Zgodnie z projektem, zabieg przerwania ciąży byłby refundowany przez NFZ. Decyzję o przerwaniu ciąży mogłaby podjąć osoba, która ukończyła 13 lat. W przypadku osoby małoletniej poniżej 13. roku życia, która wyraża wolę przerwania ciąży, wymagana byłaby również zgoda opiekuna prawnego lub, gdy opiekun jej nie wyraża, zgoda sądu opiekuńczego. Projekt gwarantuje ponadto prawo do informacji, edukacji oraz poradnictwa umożliwiających pełną realizację prawa do świadomego rodzicielstwa. Znosi karalność dla lekarzy i osób pomagających w aborcji, a także wprowadza dodatkowe regulacje w zakresie klauzuli sumienia, by zniwelować zjawisko nadużywania klauzuli kosztem praw pacjenckich.

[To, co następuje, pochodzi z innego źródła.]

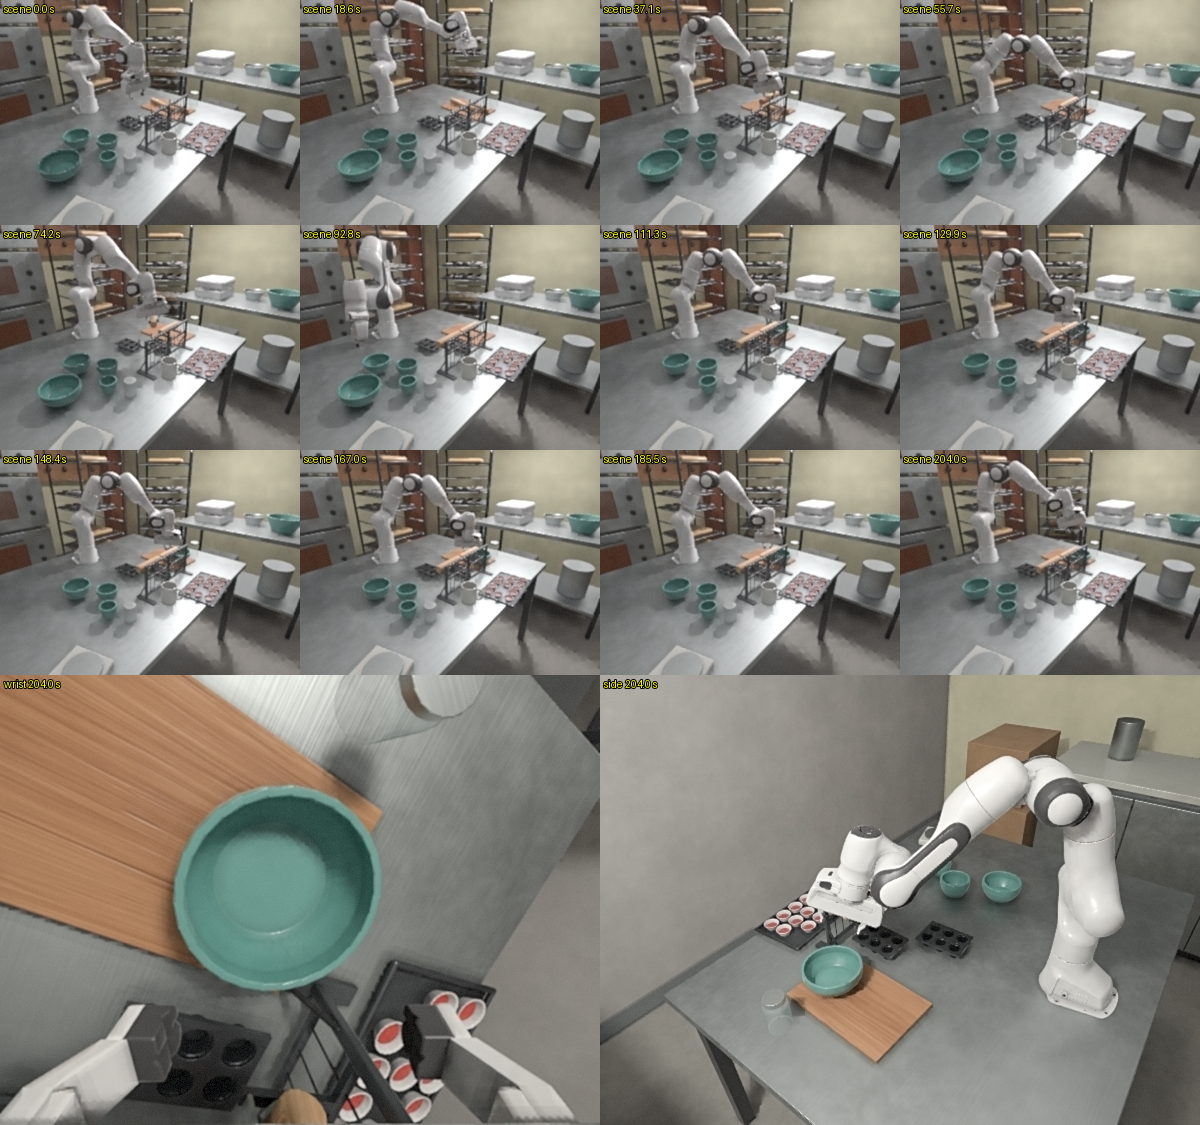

W Polsce aborcja jest obecnie możliwa w dwóch przypadkach: gdy ciąża stanowi zagrożenie dla życia lub zdrowia kobiety lub gdy powstała w wyniku czynu zabronionego (gwałt, kazirodztwo).
Obowiązujące w Polsce od 1993 r. przepisy antyaborcyjne zostały zmienione na skutek wyroku Trybunału Konstytucyjnego z października 2020 r. Wcześniej ustawa o planowaniu rodziny, ochronie płodu ludzkiego i warunkach dopuszczalności przerywania ciąży, zwana tzw. kompromisem aborcyjnym, zezwalała na dokonanie aborcji także w przypadku ciężkiego i nieodwracalnego upośledzenia płodu albo nieuleczalnej choroby zagrażającej jego życiu. Ta przesłanka do przerwania ciąży została uznana przez TK za niekonstytucyjną, co wywołało falę protestów w całym kraju. Przepis ten utracił moc wraz z publikacją orzeczenia TK w styczniu 2021 r.(PAP)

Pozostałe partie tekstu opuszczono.